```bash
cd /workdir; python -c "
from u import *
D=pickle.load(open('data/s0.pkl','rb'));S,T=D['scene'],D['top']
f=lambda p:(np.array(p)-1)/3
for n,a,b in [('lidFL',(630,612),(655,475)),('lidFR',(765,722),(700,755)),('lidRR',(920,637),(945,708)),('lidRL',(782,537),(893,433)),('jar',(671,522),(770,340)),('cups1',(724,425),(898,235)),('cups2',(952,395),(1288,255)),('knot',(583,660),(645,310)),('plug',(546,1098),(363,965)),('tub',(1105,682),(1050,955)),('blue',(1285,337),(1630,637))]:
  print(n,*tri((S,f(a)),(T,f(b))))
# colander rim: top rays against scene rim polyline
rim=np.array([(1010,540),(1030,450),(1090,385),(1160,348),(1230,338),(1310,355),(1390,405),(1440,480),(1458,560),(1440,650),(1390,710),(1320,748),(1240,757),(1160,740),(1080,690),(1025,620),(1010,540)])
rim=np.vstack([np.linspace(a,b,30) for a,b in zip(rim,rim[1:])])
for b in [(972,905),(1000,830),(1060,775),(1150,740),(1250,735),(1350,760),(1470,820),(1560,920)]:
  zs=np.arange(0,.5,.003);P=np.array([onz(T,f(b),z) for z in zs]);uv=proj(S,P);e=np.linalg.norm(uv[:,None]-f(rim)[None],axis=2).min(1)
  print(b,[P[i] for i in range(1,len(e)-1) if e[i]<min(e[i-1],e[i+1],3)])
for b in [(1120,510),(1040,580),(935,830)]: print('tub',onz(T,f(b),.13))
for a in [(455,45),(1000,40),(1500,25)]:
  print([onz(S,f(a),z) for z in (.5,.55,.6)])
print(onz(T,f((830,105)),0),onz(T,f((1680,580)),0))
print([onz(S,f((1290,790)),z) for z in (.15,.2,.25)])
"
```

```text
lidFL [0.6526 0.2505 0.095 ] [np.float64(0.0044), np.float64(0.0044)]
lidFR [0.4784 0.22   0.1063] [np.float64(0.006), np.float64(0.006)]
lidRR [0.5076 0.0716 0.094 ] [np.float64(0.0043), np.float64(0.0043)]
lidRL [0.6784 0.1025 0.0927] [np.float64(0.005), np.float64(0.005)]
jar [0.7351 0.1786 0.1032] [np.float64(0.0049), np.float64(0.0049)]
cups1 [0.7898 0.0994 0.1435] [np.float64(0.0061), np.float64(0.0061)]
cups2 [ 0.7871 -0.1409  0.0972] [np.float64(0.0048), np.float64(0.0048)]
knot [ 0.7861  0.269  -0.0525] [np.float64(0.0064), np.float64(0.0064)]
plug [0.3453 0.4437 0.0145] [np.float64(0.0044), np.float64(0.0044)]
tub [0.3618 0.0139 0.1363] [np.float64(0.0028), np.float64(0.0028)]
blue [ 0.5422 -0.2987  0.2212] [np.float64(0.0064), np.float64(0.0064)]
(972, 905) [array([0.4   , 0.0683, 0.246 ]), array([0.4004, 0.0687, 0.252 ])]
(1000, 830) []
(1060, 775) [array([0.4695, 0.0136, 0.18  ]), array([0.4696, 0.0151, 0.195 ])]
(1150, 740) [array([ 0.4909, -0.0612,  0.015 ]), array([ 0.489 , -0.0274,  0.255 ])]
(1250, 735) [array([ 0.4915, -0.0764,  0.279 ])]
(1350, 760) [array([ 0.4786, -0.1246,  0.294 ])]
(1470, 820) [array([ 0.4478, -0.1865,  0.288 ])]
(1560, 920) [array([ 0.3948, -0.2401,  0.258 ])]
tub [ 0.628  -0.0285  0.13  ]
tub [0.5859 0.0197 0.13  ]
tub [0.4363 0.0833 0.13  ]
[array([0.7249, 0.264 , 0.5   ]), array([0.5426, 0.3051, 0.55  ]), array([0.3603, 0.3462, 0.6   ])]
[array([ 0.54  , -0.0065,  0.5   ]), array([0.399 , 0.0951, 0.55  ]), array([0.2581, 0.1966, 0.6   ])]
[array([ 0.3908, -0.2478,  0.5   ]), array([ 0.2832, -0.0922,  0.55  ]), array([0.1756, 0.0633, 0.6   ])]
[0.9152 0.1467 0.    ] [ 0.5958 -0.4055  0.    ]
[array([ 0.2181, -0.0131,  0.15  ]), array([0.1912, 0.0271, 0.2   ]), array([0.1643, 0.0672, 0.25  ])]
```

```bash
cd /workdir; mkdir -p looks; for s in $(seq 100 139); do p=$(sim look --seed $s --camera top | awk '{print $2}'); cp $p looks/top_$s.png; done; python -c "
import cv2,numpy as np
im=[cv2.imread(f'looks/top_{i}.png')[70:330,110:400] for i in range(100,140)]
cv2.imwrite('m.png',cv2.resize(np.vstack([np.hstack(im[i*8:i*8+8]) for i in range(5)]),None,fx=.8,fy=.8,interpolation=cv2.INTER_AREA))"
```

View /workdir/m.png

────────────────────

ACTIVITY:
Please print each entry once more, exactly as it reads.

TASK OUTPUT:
```bash
cd /workdir; python -c "
from u import *
D=pickle.load(open('data/s0.pkl','rb'));S,T=D['scene'],D['top']
f=lambda p:(np.array(p)-1)/3
for n,a,b in [('lidFL',(630,612),(655,475)),('lidFR',(765,722),(700,755)),('lidRR',(920,637),(945,708)),('lidRL',(782,537),(893,433)),('jar',(671,522),(770,340)),('cups1',(724,425),(898,235)),('cups2',(952,395),(1288,255)),('knot',(583,660),(645,310)),('plug',(546,1098),(363,965)),('tub',(1105,682),(1050,955)),('blue',(1285,337),(1630,637))]:
  print(n,*tri((S,f(a)),(T,f(b))))
# colander rim: top rays against scene rim polyline
rim=np.array([(1010,540),(1030,450),(1090,385),(1160,348),(1230,338),(1310,355),(1390,405),(1440,480),(1458,560),(1440,650),(1390,710),(1320,748),(1240,757),(1160,740),(1080,690),(1025,620),(1010,540)])
rim=np.vstack([np.linspace(a,b,30) for a,b in zip(rim,rim[1:])])
for b in [(972,905),(1000,830),(1060,775),(1150,740),(1250,735),(1350,760),(1470,820),(1560,920)]:
  zs=np.arange(0,.5,.003);P=np.array([onz(T,f(b),z) for z in zs]);uv=proj(S,P);e=np.linalg.norm(uv[:,None]-f(rim)[None],axis=2).min(1)
  print(b,[P[i] for i in range(1,len(e)-1) if e[i]<min(e[i-1],e[i+1],3)])
for b in [(1120,510),(1040,580),(935,830)]: print('tub',onz(T,f(b),.13))
for a in [(455,45),(1000,40),(1500,25)]:
  print([onz(S,f(a),z) for z in (.5,.55,.6)])
print(onz(T,f((830,105)),0),onz(T,f((1680,580)),0))
print([onz(S,f((1290,790)),z) for z in (.15,.2,.25)])
"
```

```text
lidFL [0.6526 0.2505 0.095 ] [np.float64(0.0044), np.float64(0.0044)]
lidFR [0.4784 0.22   0.1063] [np.float64(0.006), np.float64(0.006)]
lidRR [0.5076 0.0716 0.094 ] [np.float64(0.0043), np.float64(0.0043)]
lidRL [0.6784 0.1025 0.0927] [np.float64(0.005), np.float64(0.005)]
jar [0.7351 0.1786 0.1032] [np.float64(0.0049), np.float64(0.0049)]
cups1 [0.7898 0.0994 0.1435] [np.float64(0.0061), np.float64(0.0061)]
cups2 [ 0.7871 -0.1409  0.0972] [np.float64(0.0048), np.float64(0.0048)]
knot [ 0.7861  0.269  -0.0525] [np.float64(0.0064), np.float64(0.0064)]
plug [0.3453 0.4437 0.0145] [np.float64(0.0044), np.float64(0.0044)]
tub [0.3618 0.0139 0.1363] [np.float64(0.0028), np.float64(0.0028)]
blue [ 0.5422 -0.2987  0.2212] [np.float64(0.0064), np.float64(0.0064)]
(972, 905) [array([0.4   , 0.0683, 0.246 ]), array([0.4004, 0.0687, 0.252 ])]
(1000, 830) []
(1060, 775) [array([0.4695, 0.0136, 0.18  ]), array([0.4696, 0.0151, 0.195 ])]
(1150, 740) [array([ 0.4909, -0.0612,  0.015 ]), array([ 0.489 , -0.0274,  0.255 ])]
(1250, 735) [array([ 0.4915, -0.0764,  0.279 ])]
(1350, 760) [array([ 0.4786, -0.1246,  0.294 ])]
(1470, 820) [array([ 0.4478, -0.1865,  0.288 ])]
(1560, 920) [array([ 0.3948, -0.2401,  0.258 ])]
tub [ 0.628  -0.0285  0.13  ]
tub [0.5859 0.0197 0.13  ]
tub [0.4363 0.0833 0.13  ]
[array([0.7249, 0.264 , 0.5   ]), array([0.5426, 0.3051, 0.55  ]), array([0.3603, 0.3462, 0.6   ])]
[array([ 0.54  , -0.0065,  0.5   ]), array([0.399 , 0.0951, 0.55  ]), array([0.2581, 0.1966, 0.6   ])]
[array([ 0.3908, -0.2478,  0.5   ]), array([ 0.2832, -0.0922,  0.55  ]), array([0.1756, 0.0633, 0.6   ])]
[0.9152 0.1467 0.    ] [ 0.5958 -0.4055  0.    ]
[array([ 0.2181, -0.0131,  0.15  ]), array([0.1912, 0.0271, 0.2   ]), array([0.1643, 0.0672, 0.25  ])]
```

```bash
cd /workdir; mkdir -p looks; for s in $(seq 100 139); do p=$(sim look --seed $s --camera top | awk '{print $2}'); cp $p looks/top_$s.png; done; python -c "
import cv2,numpy as np
im=[cv2.imread(f'looks/top_{i}.png')[70:330,110:400] for i in range(100,140)]
cv2.imwrite('m.png',cv2.resize(np.vstack([np.hstack(im[i*8:i*8+8]) for i in range(5)]),None,fx=.8,fy=.8,interpolation=cv2.INTER_AREA))"
```

View /workdir/m.png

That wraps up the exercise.